One of the earliest argument formats philosophy studied was the syllogism, in which two premises yield one conclusion. It could be argued all more complex arguments are made by chaining lots of syllogisms together, making the conclusion of one a premise of another. On this view, everything after the "atomic" premises is a conclusion obtained from them. (By atomic premises, I mean those that are never obtained as conclusions; there may be quite a few of these if we introduce more of them later.)
But how we write an argument is to an extent a matter of orthography. In principle, we can rearrange any argument to have one premise and one conclusion, as long as you admit the conjunction of finitely many statements "counts as" one statement. But we usually think of a long argument as having lots of premises and conclusions, most of them being a combination of the two as we go along. For example, if you read a mathematics textbook that leaves none of its claims' proofs unstated, you could treat the book as proving one conjunction of theorems from one conjunction of axioms, but you wouldn't. You would say, "here's a list of theorems, obtained from this list of axioms (not to mention this list of rules of inference)".

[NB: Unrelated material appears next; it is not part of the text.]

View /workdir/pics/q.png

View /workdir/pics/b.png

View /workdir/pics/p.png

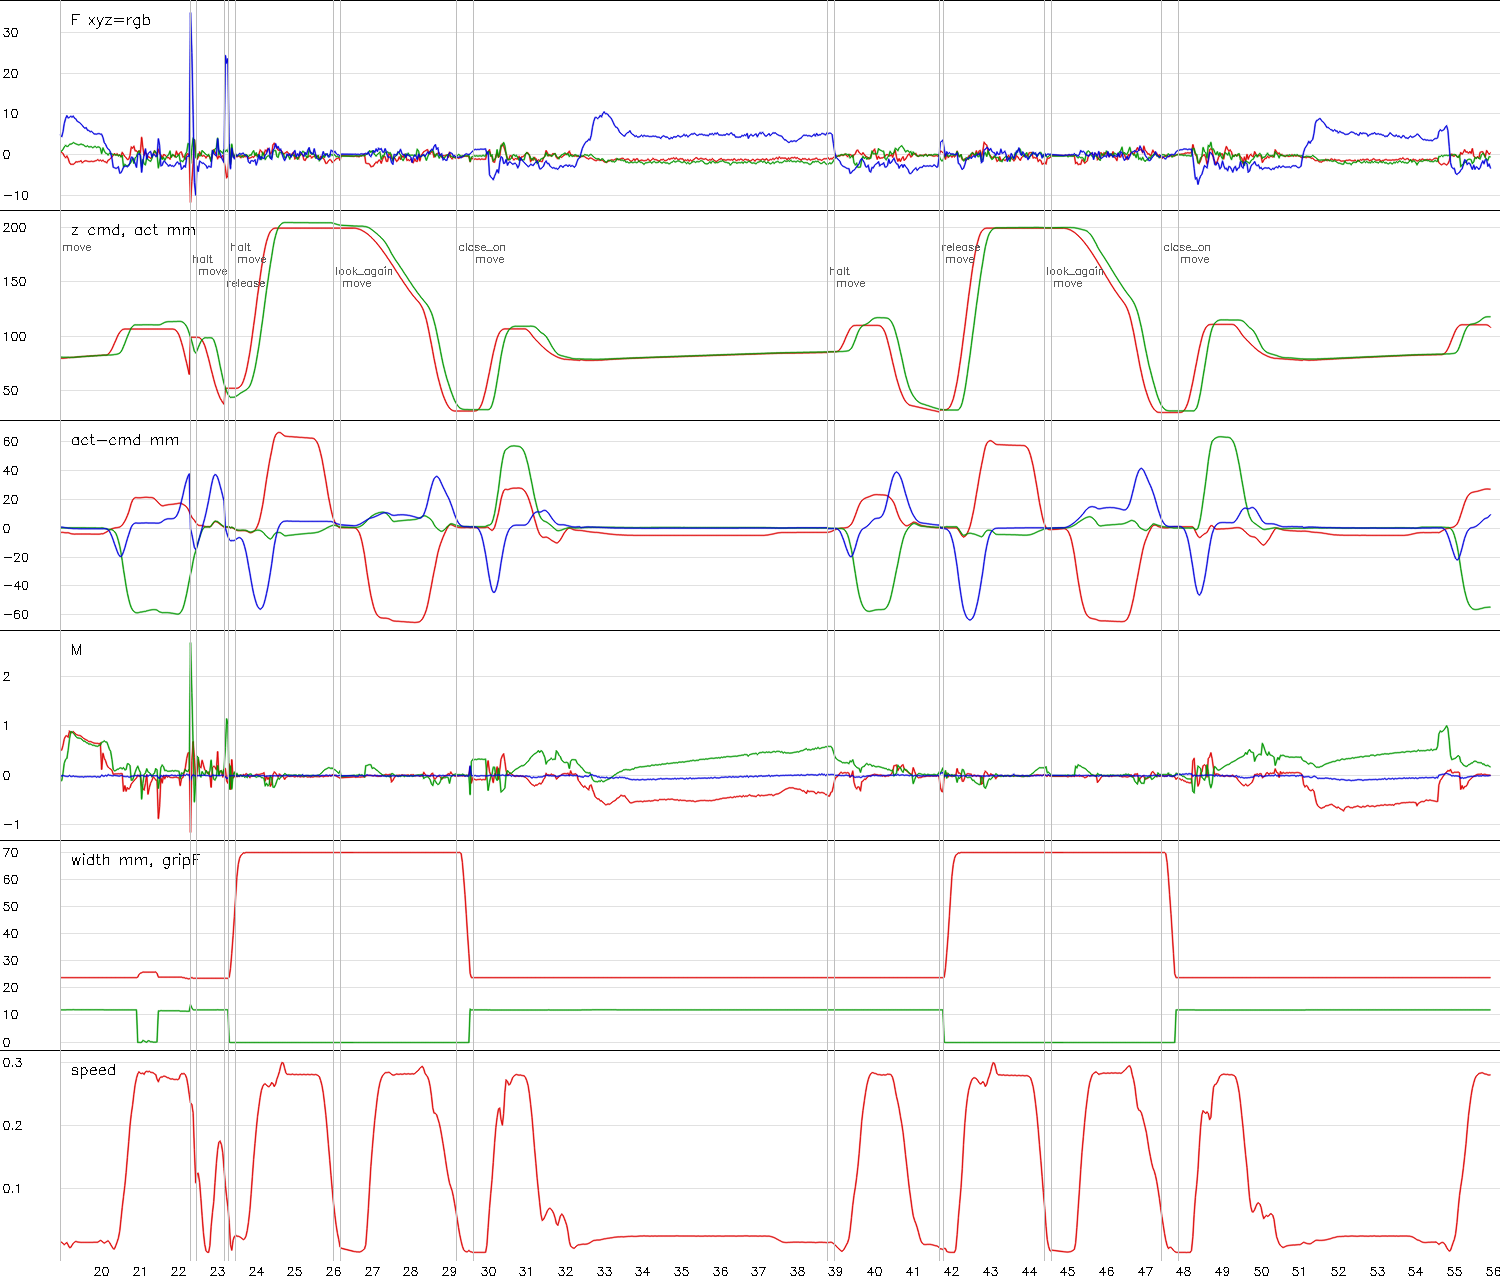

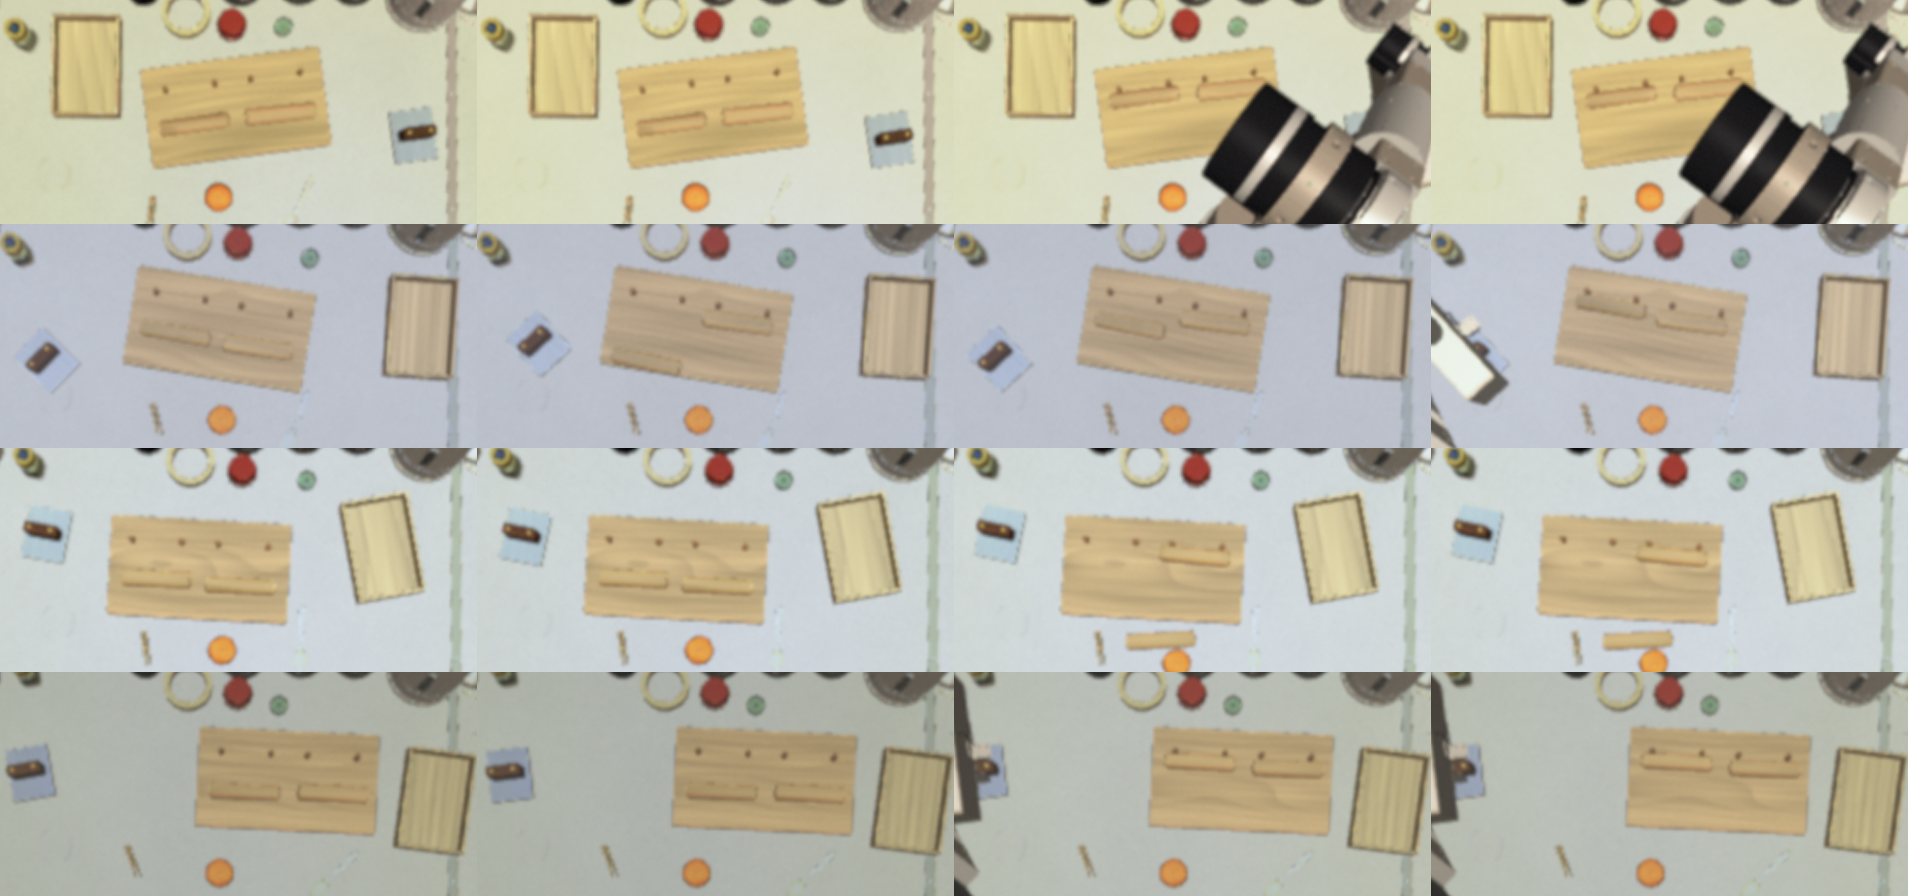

I'll mention one subtlety. Say you're studying a first-order theory with infinitely many axioms comprising a schema that can be summarised as one second-order statement, together with finitely many "standalone" axioms. (This is, for example, what Peano arithmetic & ZF set theory do in order to be first-order.) Then you can't collapse everything you're assuming into one first-order statement, nor everything you derive from it. So sometimes, the way we "count" statements gets into thorny technical aspects.